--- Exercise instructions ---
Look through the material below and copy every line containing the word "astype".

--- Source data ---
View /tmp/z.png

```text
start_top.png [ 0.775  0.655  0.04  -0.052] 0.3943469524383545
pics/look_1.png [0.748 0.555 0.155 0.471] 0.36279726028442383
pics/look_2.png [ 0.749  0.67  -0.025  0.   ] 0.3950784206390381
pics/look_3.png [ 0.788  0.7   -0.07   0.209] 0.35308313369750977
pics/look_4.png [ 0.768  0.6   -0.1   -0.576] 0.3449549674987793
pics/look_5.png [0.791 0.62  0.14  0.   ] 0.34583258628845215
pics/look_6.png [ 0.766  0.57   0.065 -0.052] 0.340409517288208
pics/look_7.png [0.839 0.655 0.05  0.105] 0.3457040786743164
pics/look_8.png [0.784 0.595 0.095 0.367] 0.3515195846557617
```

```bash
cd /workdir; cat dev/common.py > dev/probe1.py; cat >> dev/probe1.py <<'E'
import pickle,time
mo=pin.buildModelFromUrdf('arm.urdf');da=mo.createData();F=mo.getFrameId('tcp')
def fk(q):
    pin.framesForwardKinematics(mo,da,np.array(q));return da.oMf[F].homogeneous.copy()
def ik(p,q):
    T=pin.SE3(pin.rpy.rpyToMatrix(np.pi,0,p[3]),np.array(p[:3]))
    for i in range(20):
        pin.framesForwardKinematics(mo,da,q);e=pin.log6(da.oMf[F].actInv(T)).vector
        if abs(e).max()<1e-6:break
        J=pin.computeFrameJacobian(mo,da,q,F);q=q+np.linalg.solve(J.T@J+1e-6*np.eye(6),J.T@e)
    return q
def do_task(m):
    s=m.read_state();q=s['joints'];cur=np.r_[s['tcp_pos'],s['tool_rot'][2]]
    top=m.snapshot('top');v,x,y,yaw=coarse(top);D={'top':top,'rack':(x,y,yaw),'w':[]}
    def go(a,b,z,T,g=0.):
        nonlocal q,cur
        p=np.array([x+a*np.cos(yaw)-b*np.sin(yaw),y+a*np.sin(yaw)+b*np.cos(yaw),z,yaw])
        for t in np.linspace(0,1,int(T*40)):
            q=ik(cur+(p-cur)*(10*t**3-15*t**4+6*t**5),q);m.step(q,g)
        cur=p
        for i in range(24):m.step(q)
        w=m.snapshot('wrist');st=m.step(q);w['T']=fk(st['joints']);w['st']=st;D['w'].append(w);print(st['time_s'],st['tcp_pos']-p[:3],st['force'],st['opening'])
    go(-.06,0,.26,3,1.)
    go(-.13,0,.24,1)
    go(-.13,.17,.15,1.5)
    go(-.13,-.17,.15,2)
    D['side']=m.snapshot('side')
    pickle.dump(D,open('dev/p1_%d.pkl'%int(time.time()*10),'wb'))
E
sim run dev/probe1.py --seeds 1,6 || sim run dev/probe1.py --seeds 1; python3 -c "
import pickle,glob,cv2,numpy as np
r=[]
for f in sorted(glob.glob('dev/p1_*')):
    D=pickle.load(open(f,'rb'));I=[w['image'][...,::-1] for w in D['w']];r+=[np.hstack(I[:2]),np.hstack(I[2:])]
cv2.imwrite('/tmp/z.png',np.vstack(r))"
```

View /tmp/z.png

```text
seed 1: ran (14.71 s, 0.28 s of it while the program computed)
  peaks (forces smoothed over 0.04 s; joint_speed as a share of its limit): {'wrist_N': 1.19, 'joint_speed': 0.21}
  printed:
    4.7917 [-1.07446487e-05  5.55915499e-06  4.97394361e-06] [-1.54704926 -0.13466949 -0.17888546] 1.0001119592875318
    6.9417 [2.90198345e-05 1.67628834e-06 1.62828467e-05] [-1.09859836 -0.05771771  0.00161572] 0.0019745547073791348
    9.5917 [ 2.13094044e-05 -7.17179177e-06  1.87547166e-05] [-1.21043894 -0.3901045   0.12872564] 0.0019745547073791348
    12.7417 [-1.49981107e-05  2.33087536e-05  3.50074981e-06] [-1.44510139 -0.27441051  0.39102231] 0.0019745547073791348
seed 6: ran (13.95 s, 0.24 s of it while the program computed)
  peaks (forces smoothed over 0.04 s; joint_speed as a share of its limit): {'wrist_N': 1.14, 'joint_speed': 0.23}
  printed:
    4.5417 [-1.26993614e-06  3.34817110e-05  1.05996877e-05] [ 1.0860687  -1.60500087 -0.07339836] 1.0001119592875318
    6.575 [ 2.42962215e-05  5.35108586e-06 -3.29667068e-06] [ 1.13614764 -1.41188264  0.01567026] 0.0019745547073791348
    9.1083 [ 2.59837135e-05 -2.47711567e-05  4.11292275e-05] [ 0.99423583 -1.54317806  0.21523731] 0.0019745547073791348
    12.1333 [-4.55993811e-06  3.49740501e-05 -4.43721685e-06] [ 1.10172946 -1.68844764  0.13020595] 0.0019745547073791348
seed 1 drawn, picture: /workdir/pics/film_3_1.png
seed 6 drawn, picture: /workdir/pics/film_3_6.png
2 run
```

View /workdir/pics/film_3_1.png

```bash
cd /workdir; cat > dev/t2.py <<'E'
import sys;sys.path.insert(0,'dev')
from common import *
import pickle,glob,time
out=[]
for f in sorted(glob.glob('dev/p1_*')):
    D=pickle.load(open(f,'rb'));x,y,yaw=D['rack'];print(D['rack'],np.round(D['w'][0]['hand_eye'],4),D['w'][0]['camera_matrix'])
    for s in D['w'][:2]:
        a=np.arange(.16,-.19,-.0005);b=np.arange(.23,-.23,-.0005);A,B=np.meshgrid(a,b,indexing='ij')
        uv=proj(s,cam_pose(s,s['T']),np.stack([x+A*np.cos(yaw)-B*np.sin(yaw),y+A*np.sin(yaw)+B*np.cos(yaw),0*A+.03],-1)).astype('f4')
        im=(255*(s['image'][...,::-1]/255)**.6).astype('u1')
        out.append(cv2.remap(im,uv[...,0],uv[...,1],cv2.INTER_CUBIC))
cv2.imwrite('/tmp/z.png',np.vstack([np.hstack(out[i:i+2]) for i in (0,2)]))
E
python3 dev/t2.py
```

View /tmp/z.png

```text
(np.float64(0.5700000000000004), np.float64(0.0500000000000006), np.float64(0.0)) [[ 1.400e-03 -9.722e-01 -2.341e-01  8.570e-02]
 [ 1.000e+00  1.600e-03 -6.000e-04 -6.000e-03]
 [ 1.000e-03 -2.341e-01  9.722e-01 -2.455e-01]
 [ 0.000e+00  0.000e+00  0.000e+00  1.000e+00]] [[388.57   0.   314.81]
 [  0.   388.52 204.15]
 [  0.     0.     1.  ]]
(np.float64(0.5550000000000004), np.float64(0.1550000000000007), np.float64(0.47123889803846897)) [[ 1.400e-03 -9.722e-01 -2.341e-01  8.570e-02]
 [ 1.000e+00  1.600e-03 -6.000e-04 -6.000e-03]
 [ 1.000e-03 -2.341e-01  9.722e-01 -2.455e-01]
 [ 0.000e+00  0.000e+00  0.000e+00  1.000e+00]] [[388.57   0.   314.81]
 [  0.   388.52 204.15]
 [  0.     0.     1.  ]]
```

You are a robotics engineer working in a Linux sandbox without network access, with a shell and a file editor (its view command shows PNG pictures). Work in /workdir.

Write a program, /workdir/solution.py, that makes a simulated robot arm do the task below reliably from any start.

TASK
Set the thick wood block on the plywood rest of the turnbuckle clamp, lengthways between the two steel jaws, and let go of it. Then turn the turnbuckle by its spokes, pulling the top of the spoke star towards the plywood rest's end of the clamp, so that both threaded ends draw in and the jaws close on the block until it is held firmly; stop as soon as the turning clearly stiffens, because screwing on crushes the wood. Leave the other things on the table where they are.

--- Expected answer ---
        uv=proj(s,cam_pose(s,s['T']),np.stack([x+A*np.cos(yaw)-B*np.sin(yaw),y+A*np.sin(yaw)+B*np.cos(yaw),0*A+.03],-1)).astype('f4')
        im=(255*(s['image'][...,::-1]/255)**.6).astype('u1')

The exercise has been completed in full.